Second, Othais and Mae at C&Rsenal have a video up on the Type 30 Arisaka, which is excellent and well worth watching. The video work they are doing has been getting better and better, and if you aren’t watching them, you should be!


  1. “Perhaps someone with more knowledge of antique artillery can provide some details on the gun in the comments?”
    I can’t find any technical details so far, but I found Appendix 1: Record of work carried out by the Artillery Branch of the Headquarter Staff, South African War here: http://www.gutenberg-e.org/mas01/archive/app01.html implying that 75 mm. Q.F. gun (Maxim-Nordenfelt). was Captured from the enemy and taken into use. during war in South Africa.

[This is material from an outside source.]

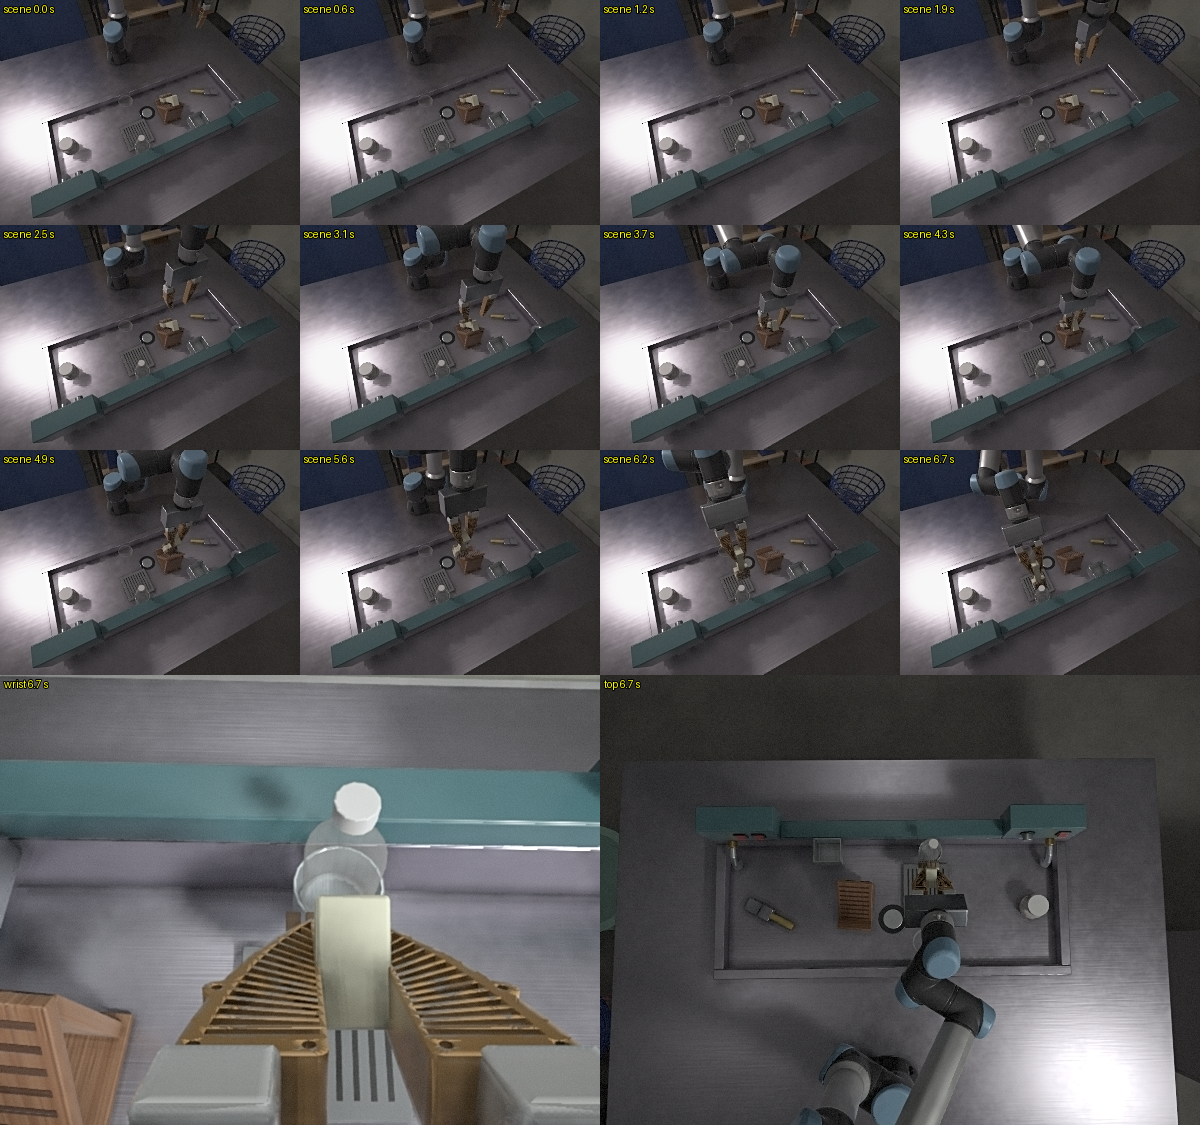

    • That was a newer model with a recoil buffer, interrupted screw breech and longer barrel, which was used by both sides of the Second Boer war in small numbers:


      The gun in question seems to have a vertical sliding wedge breech, no recoil buffer and it’s light enough to be carried by pack animals in four pieces. Accordingly barrel is short (about L/15), which was typical for pack guns. This gun was probably not adopted by any major power, which explains the lack of information.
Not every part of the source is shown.